Why the deadlift, clean, squat and jerk? Because these movements elicit a profound neuroendocrine response; that is, they alter you hormonally and neurologically. The changes that occur through these movements are essential to athletic development. Most of the development that occurs as a result of exercise is systemic and a direct result of hormonal and neurological changes.

Curls, lateral raises, leg extensions, leg curls, flyes and other bodybuilding movements have no place in a serious strength-and-conditioning program primarily because they have a blunted neuroendocrine response. A distinctive feature of these relatively worthless movements is that they have no functional analog in everyday life and they work only one joint at a time. Compare this to the deadlift, clean, squat and jerk, which are functional and multi-joint movements.
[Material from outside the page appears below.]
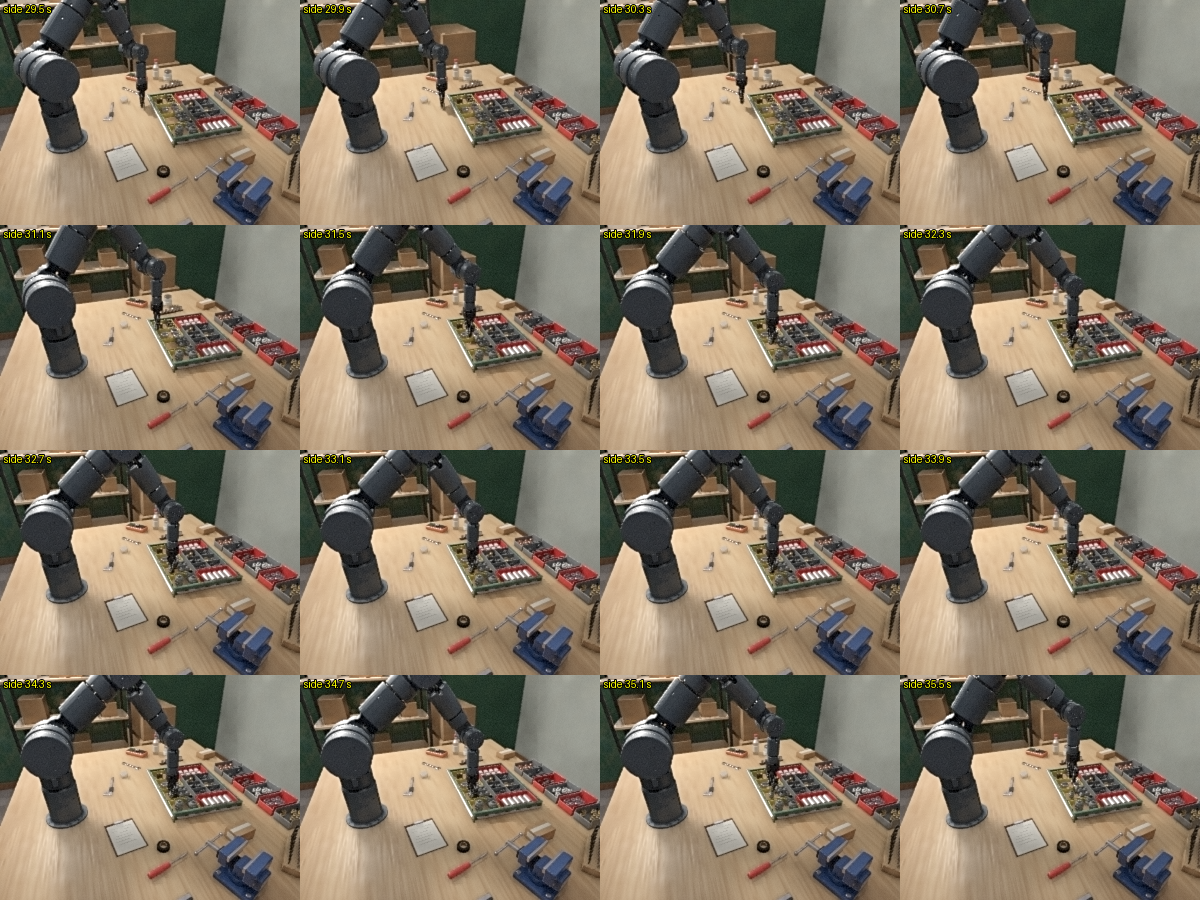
Start your weightlifting career with the deadlift, clean, squat and jerk then introduce the clean and jerk and snatch. Much of the best weight-training material on the Internet is found on powerlifting sites. Powerlifting is the sport of three lifts: the bench press, squat and deadlift. Powerlifting is a superb start to a lifting program followed later by the more dynamic clean and the jerk and finally the clean and jerk and the snatch.

The movements that we are recommending are very demanding and very athletic. As a result, they have kept athletes interested and intrigued where the typical fare offered in most gyms (bodybuilding movements) typically bores athletes to distraction. Weightlifting is sport; weight training is not.

Throwing

Our program includes not only weightlifting and powerlifting but also throwing work with medicine balls. The medicine-ball work we favor provides both physical training and general movement practice. We are huge fans of the Dynamax medicine ball and associated throwing exercises. The medicine-ball drills add another potent stimulus for strength, power, speed, coordination, agility, balance and accuracy.

There is a medicine ball game known as Hoover-Ball. It is played with an 8-foot volleyball net and scored like tennis. This game burns three times more calories than tennis and is great fun.